Several other seaside villages have experienced the same fate. It was not always like this. In the late 20th Century, Newtok was one of several thriving Alaskan neighbourhoods living off a mix of sealing, fishing and State handouts. The change came in the early noughties. The all-dominant feature of life in this part of the Arctic, the sea ice, began its precipitous reduction. The winter ice started forming much later in the year, allowing early winter storms to wreak havoc on the boulder-strewn coastal plain, eating back the coastline.
In similar fashion the ice that did form melted away and was rotten much sooner in the Spring. Travel to fish or hunt seal was limited. The long days of summer became much warmer, youngsters played bare-chested as never before and it was even possible to grow vegetables. It rained, a phenomenon that rarely if ever occurred in previous generations. Worse, the rapid melting of the frozen ground created a quagmire of pits, holes and runnels of mud and stones. As the melting accelerated many buildings were undermined making them uninhabitable.

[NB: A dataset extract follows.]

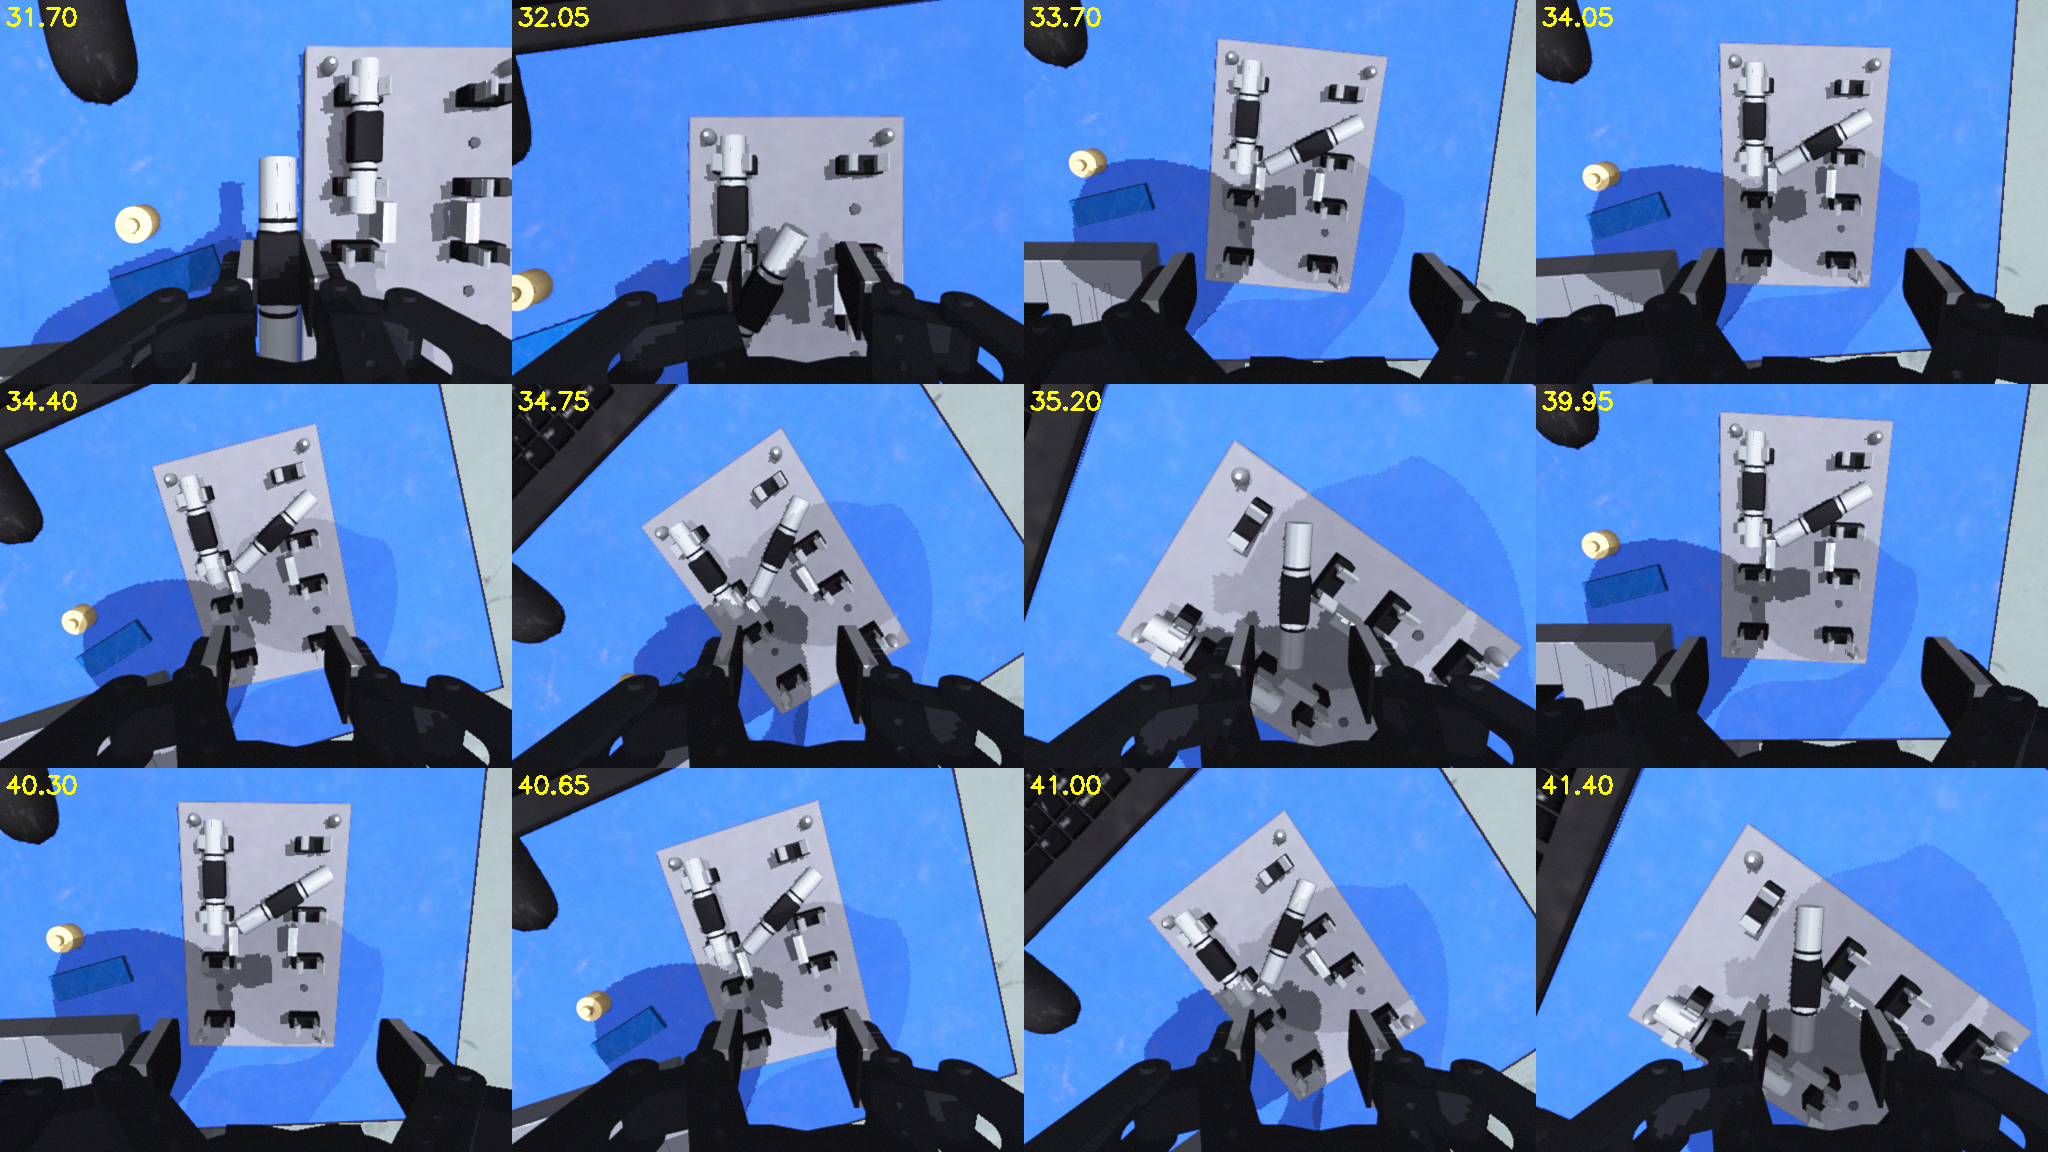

The Yu’pik world was topsy-turvy. It was clear the game was up. Newtok was no longer habitable. The small society built up over many years was destroyed by climate change and soon it was gone. Andrew John, Newtok tribal administrator commented in 2019, “I think as a people, our greatest attribute has been our ability to adapt,” John says. “Our people have been flexible. We’ve found a way.”
Mass Migration: escaping north
To the South in Alaska a different phenomenon is unfolding. The once marginal land along the coast fringing the Pacific Ocean is receiving thousands of immigrants as the climate ameliorates and conditions improve for habitation, farming and new industries. Fresh communities are springing up and flourishing but placing pressure on existing State infrastructures that can barely cope. Social tensions are rising rapidly as long-standing Alaskans, whose families value their isolation and rugged independence, are being marginalised by younger cohorts of newcomers with very different community cultures.
The State has intervened using its own funds and Federal support to assist the assimilation. Many of the incoming individuals and families have moved steadily, some say precipitously, from States worst hit by impacts of changing climate, in the south of the USA—California, Texas, New Mexico and Arizona. Here there is nothing but stories of tragedy and loss. As the unremitting heat has built up, citizens have been subject to agricultural failure, water shortages and catastrophic wildfires on an unprecedented scale. Conditions across the region are akin to the great Dust Bowl in the southern Great Plains of the 1930s.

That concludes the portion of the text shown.